Swords & Dark Magic
Page 23
It was as well that Stormbringer remained unsheathed. Next moment, the door had burst open and there stood the saturnine man from the ship with about a dozen of his fellow slave-traders. All of them were fully armed with a miscellaneous collection of weapons. They had not expected to find Elric standing, let alone observe him delivering a death blow to the still-writhing body of the guardian Asquinux.
If the doorway had not been so narrow, they would have backed off, but that was not easily done. Warily, they edged towards the albino, beginning to form a half-circle, closing in on him. He smiled at them as if in welcome, holding Stormbringer almost lazily. He was breathing heavily from his exertions but otherwise the creature’s own tainted energy still sustained him. He was vaguely aware of the blood running down inside his armour from his wounded back.
“I am glad to see you gentlemen.” The albino offered them a brief bow. “I cannot tell you how famished I have been.”
With rather less confidence than they had shown on first entering, their boots slipping in the demon’s dark, stinking blood, they began to close in.
Elric was laughing easily now, enjoying their dismay.
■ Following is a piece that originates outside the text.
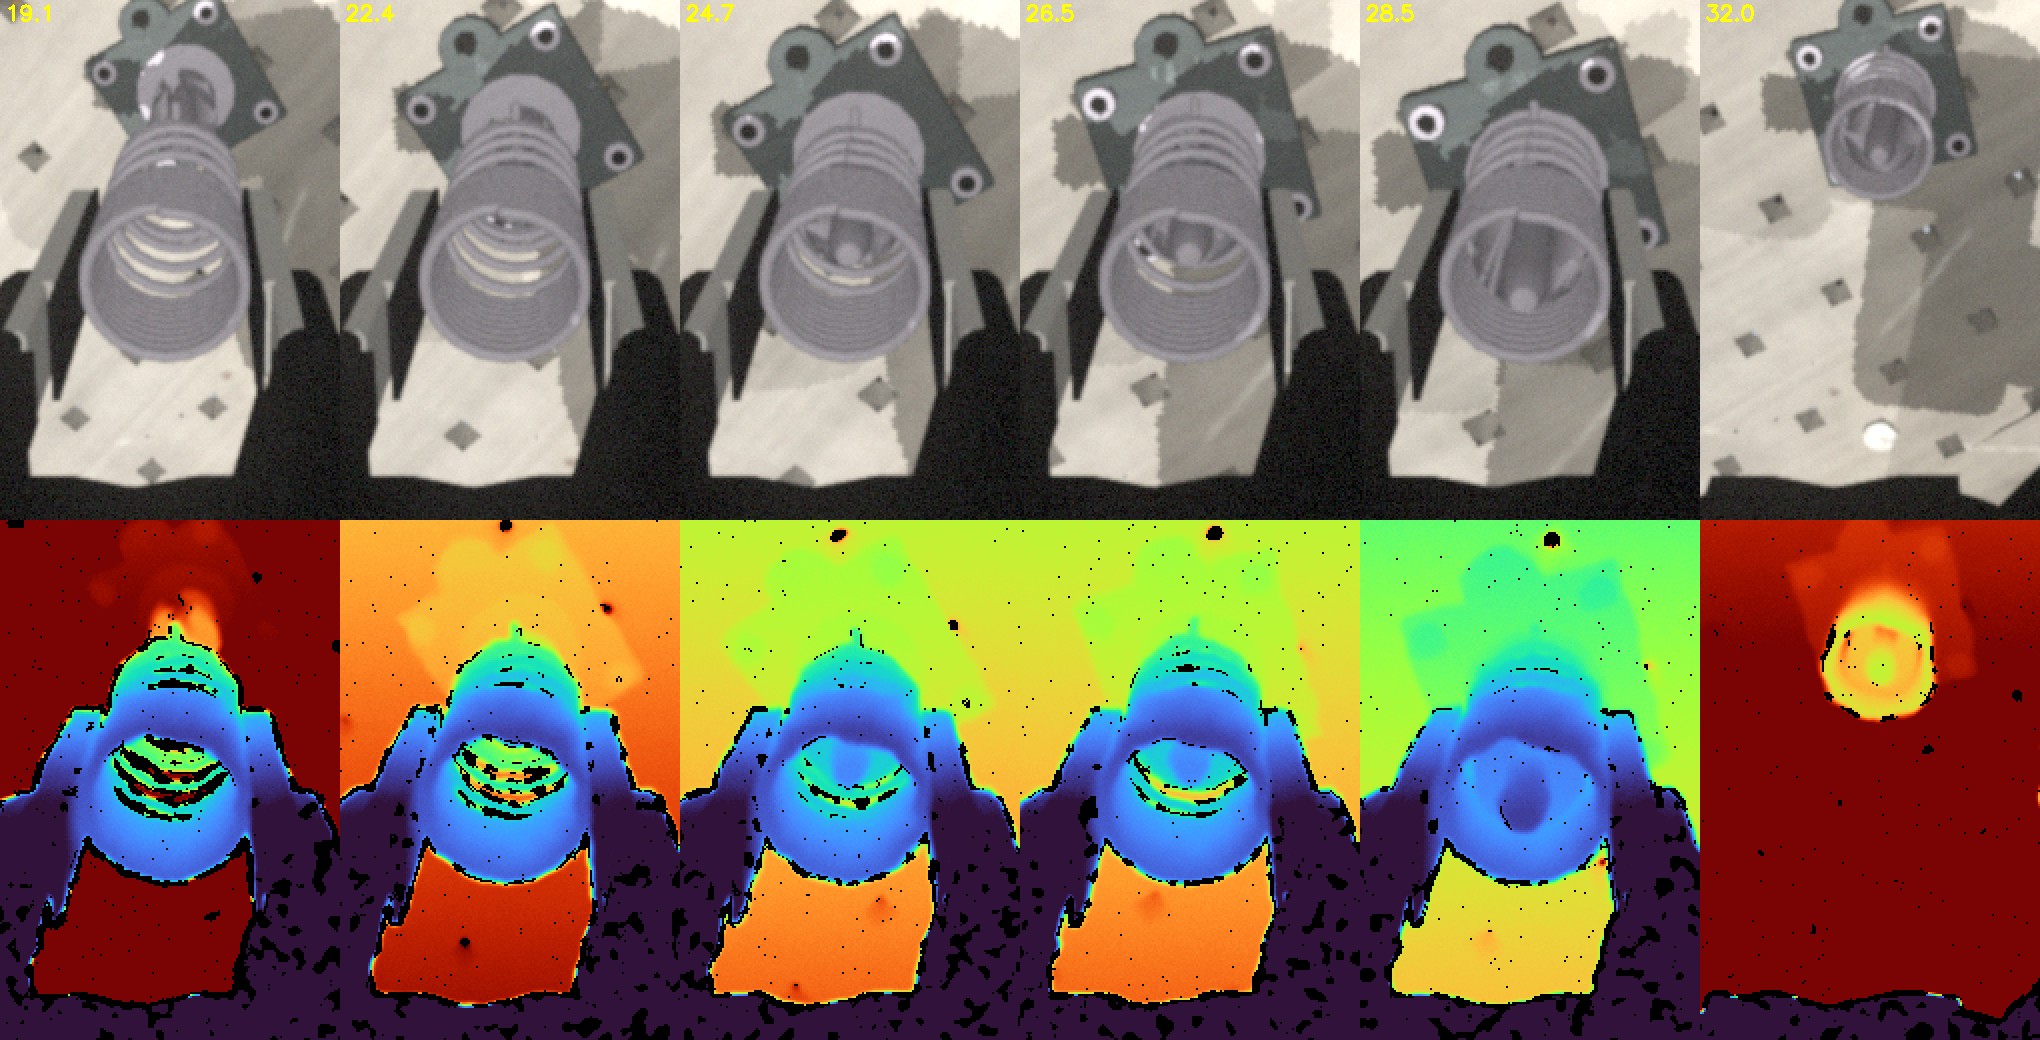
He mocked them, feinting with his growling, insatiable blade. The men’s eyes narrowed as they pressed in. Then the albino reached out, almost elegantly, and took the head off the nearest soldier. They backed away, pushing one another aside in their panic. All they wanted to do now was escape, but Elric moved quickly so that he was between them and the dying demon. He reached behind him and drew the door as shut as possible. The severed head had rolled into the aperture and stopped the door from closing completely. From outside, a single bar of light entered the tower room. He feinted again, moving like a herdsman gathering his flock. Then, when the men were grouped together in the light, he swung the great, moaning broadsword so that its blade sliced into one, cutting him so deeply in the torso that half his body fell backwards while the other half fell forwards.
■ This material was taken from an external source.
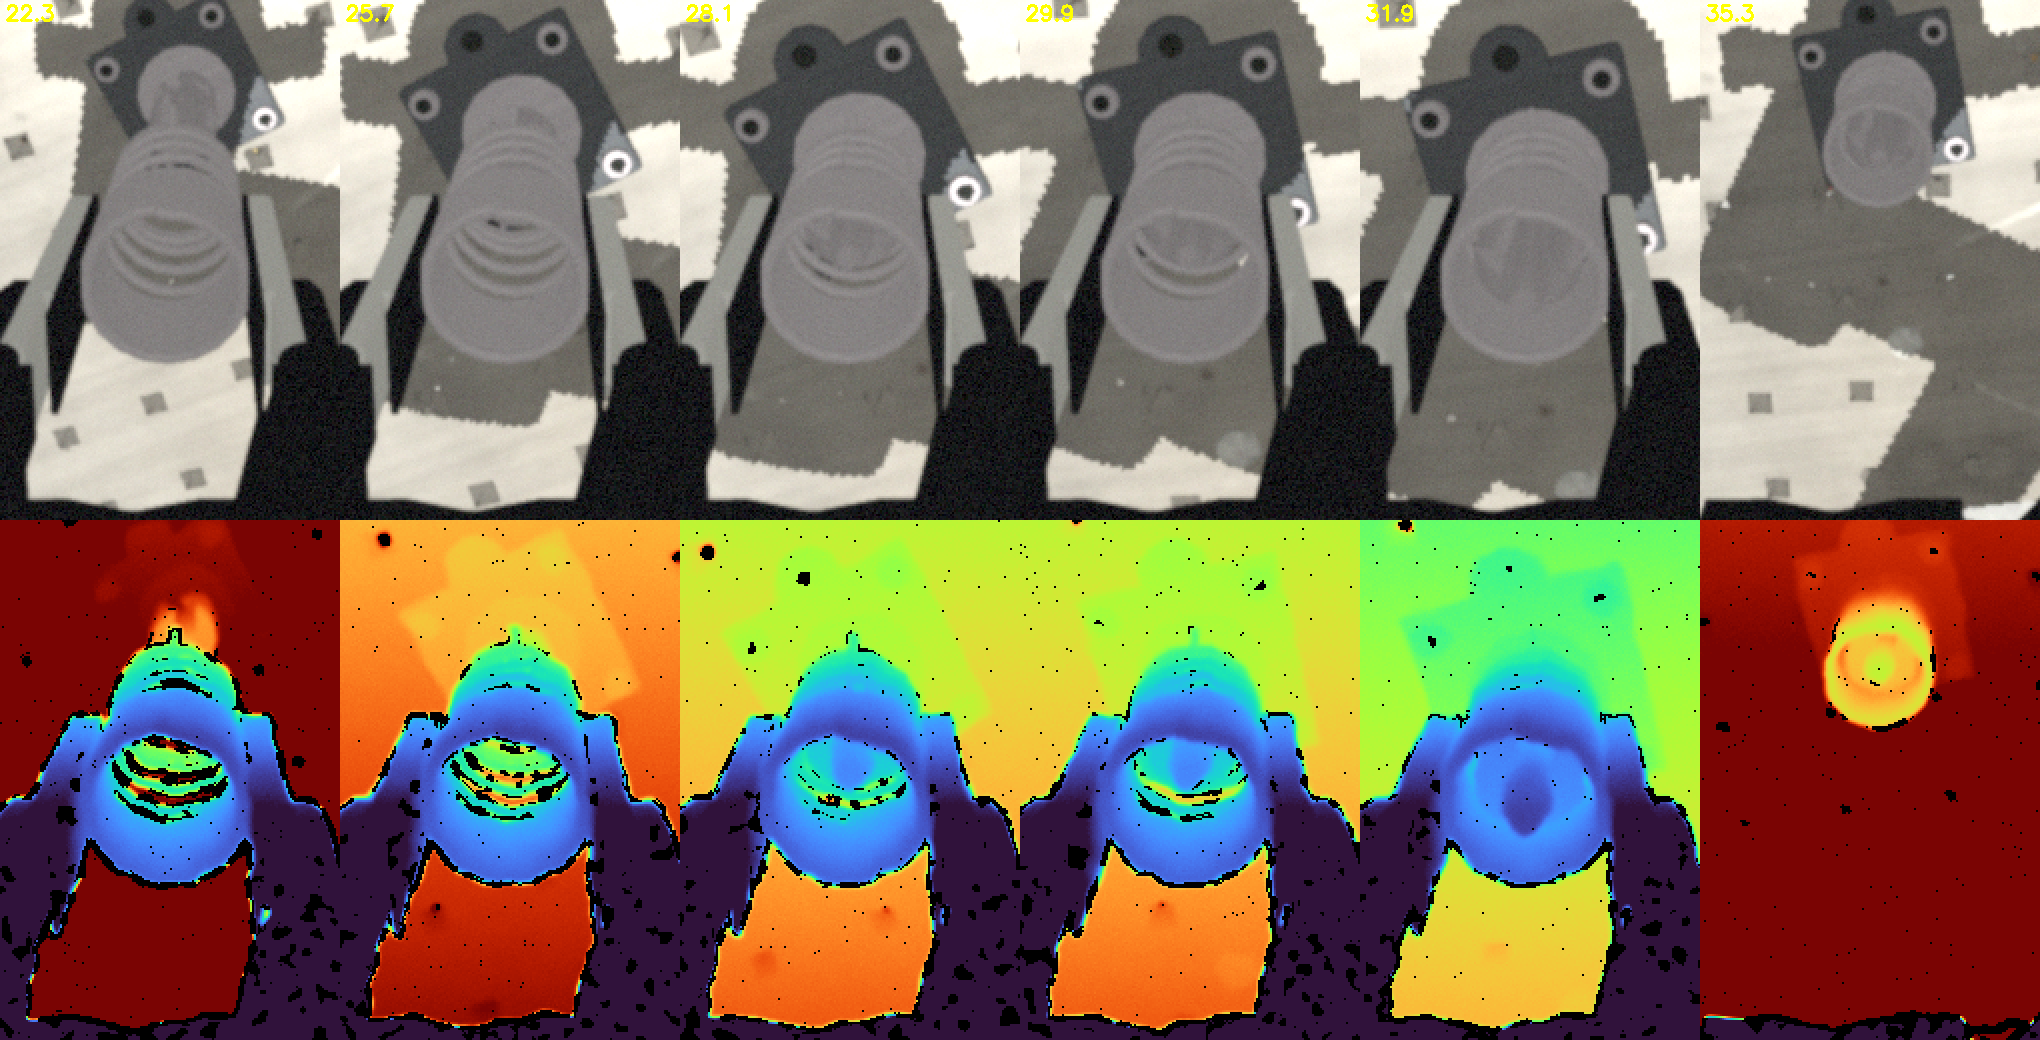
Elric yelled with battle joy as the slaver’s energy filled him. He struck again and two arms flopped in the mess made by the demon’s dying. He stabbed, drawing that man’s life-force deep into himself, and then, when only the saturnine slave-trader was left, he took his sword and slipped it delicately into the man’s chest so that instantly the pumping heart sent energy into the sword and from Stormbringer into Elric’s own glowing body. His white skin blazed like silver and his red eyes glared in triumph. He lifted his head, surrounded by its halo of milk-white hair, and laughed—a sound which filled the tower with anguished triumph and which keened and echoed through all the countless worlds of the multiverse.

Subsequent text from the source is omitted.